Explanation And Solution For "Least Common Multiple 6 And 15"

LCM (Least Common Multiple) How to Find LCM? Examples from www.cuemath.com

Introduction

In math, finding the least common multiple (LCM) of two numbers is a common task. The LCM is the smallest number that is a multiple of two or more numbers. In this article, we will discuss how to find the LCM of 6 and 15.

What is the LCM?

The LCM of two numbers is the smallest number that both numbers can divide into evenly. In other words, it is the smallest common multiple of the two numbers. For example, the LCM of 6 and 15 is 30, because 30 is the smallest number that both 6 and 15 can divide into evenly.
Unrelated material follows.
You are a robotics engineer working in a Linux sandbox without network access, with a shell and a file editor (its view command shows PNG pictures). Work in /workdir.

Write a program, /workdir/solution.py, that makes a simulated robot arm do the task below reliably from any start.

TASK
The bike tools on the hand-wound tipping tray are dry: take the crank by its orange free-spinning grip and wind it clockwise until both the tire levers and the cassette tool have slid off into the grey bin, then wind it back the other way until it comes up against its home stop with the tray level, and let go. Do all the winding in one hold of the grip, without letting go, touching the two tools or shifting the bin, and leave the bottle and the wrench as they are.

Method 1: Listing Multiples

One way to find the LCM of two numbers is to list their multiples and find the smallest multiple that they have in common. To do this, we can start by listing the multiples of 6 and 15: Multiples of 6: 6, 12, 18, 24, 30, 36, 42, 48, 54, 60, ... Multiples of 15: 15, 30, 45, 60, 75, 90, 105, ... We can see that the smallest multiple that they have in common is 30, so the LCM of 6 and 15 is 30.

Method 2: Prime Factorization

Another way to find the LCM of two numbers is to use their prime factorization. To do this, we can find the prime factors of each number and then multiply the highest power of each factor together. Prime factors of 6: 2 x 3 Prime factors of 15: 3 x 5 We can see that both numbers have a factor of 3. To find the LCM, we multiply the highest power of each factor together: 2 x 3 x 5 = 30. Therefore, the LCM of 6 and 15 is 30.

Conclusion

In conclusion, the LCM of 6 and 15 is 30. We can find the LCM by listing multiples or by using prime factorization. The method you choose may depend on the numbers you are working with and your personal preference.